とはいえこの方法は全くお勧めできない。動く場合もあるけど、動かない場合もある、という感じで実に不安定だ。nsHttpChannelの実装を見れば分かるけど、http-on-modify-requestが通知された段階ですでにその時のリクエスト先URIに基づいた初期化処理がいくつか終わってしまっているので、それと矛盾するURIを設定する(例えば、HTTPのリクエストだった物をFile URLにリダイレクトするとか)と、この後の内部処理でエラーが起こるっぽい。

レスポンスヘッダを書き換える

http-on-examine-responseの方ではnsIHttpChannelのsetResponseHeader()を利用できるので、LocationヘッダにURIを設定してみたんだけど、ダメだった。残念ながらヘッダを解釈してくれなかった。

nsHttpChannelの実装を見たら、HTTPのステータスコードが301とか302とかの時だけLocationヘッダを見るようになってた。ステータスコードを保持しているプロパティは読み取り専用なので、強制的にLocationヘッダを読ませるということはできそうにない。

nsIContentPoilcyのshouldLoad()を使うやり方

これはURNサポートなどで実際に使っている。詳しい方法は2007年当時のエントリに書いてあるけど、要約するとこういうことだ。

  1. nsIContentPolicyインターフェースを備えたXPCOMコンポーネントを作成して、
  2. カテゴリマネージャに登録しておき、
  3. 処理したいURIが渡ってきたら、元の通信の読み込みを中止させて、代わりに別のURIで通信を始める。

やってみると、一見上手く動いてくれてるように見えるんだけど、XPConnect特権がある実行コンテキストで作成したImageやnsIXMLHttpRequestのインスタンスからの通信が捕捉されなくて、UxUの用途では使えない感じだった。まあ仮に捕捉できたところで、元の通信を止めて別のURIで通信するようにさせる方法は分かってない(もしかしたら無いかもしれない)んだけど。

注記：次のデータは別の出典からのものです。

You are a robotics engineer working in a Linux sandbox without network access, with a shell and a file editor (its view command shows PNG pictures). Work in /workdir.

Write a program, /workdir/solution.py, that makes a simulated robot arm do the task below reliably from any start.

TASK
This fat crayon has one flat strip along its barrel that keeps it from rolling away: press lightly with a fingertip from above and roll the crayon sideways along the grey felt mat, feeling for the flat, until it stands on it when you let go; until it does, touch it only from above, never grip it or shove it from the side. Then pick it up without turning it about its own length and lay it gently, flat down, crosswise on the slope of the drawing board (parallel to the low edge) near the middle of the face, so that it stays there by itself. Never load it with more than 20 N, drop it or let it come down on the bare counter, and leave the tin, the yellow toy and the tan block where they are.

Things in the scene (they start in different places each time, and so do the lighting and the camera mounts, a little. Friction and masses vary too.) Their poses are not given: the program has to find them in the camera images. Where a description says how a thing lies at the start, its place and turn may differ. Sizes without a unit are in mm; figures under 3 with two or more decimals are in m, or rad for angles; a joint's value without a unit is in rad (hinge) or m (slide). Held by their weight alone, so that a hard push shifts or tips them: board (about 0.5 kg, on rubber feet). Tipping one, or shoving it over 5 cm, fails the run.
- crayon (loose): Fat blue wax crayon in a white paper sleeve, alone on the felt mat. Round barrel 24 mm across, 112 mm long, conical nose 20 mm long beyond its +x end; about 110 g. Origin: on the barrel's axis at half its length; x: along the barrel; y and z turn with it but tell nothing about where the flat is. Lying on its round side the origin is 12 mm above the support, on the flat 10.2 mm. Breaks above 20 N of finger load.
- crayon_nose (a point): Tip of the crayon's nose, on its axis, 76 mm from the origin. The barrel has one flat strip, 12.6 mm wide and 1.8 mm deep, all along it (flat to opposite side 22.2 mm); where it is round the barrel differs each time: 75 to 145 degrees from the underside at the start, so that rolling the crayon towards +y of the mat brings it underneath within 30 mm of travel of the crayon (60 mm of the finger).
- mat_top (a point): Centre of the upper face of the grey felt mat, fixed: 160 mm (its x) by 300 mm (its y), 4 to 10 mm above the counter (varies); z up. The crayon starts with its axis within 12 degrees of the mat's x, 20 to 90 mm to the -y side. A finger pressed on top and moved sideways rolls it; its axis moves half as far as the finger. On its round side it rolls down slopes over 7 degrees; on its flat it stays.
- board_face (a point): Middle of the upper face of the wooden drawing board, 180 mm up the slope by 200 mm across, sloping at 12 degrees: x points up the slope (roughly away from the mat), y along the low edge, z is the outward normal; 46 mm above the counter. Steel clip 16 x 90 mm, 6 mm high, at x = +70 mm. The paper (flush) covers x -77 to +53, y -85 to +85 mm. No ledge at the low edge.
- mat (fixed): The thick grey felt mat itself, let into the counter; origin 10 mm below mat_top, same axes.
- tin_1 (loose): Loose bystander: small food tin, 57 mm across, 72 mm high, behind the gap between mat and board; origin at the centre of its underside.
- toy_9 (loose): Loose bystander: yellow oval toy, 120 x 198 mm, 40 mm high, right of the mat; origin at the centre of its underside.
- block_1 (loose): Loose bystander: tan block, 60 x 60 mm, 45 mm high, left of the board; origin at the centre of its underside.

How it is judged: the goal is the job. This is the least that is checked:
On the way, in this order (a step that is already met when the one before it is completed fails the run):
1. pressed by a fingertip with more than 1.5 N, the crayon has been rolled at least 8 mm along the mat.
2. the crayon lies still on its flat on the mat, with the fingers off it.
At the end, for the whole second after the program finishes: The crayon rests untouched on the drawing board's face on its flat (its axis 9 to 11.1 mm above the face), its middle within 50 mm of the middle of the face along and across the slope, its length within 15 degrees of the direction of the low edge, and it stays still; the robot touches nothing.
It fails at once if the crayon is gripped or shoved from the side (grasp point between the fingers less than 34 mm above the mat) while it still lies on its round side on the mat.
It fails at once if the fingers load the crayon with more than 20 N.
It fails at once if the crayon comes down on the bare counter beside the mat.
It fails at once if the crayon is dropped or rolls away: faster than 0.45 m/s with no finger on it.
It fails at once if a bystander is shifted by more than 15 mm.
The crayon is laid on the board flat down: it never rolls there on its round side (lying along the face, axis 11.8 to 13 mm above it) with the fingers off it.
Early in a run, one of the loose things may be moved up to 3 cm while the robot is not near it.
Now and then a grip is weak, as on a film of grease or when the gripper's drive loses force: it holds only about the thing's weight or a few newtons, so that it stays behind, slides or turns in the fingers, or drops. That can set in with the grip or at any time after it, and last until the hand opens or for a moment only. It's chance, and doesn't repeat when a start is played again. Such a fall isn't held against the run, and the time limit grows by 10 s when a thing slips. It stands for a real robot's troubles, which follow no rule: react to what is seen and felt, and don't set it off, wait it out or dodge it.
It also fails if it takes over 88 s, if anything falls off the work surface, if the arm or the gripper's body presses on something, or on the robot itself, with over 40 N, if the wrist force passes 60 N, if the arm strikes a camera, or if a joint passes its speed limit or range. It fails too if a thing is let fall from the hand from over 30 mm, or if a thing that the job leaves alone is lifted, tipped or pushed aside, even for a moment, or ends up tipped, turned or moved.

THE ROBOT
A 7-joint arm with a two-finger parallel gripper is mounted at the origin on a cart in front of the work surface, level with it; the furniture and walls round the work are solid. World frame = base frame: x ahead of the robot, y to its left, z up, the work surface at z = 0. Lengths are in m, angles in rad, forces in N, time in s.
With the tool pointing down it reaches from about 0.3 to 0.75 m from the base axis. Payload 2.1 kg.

あと、shouldLoad()の第2引数はnsIURIインターフェースなのでこれのspecプロパティを書き換えたらどうだろう?と思ってやってみたけど、これもうまくいかなかった。browser要素等での読み込みの場合だと、nsDocShellのInternalLoad()でエラーが発生する。実装を見た感じでは、nsIContentPolicyに処理が渡ってくるより前に元のURIに基づいてセキュリティ関係の機能が初期化されてるので、その後でURIを書き換えたのがいけなかったんじゃないかと思う。

まとめ

とにかく、nsHttpChannelのインスタンスが作成された後からどうこうしようと思うのがそもそも手遅れくさい。それより前のステップでアクセス先のURIを書き換えようと思ったら、ローカルプロキシを立てる以外に手は無いようだ。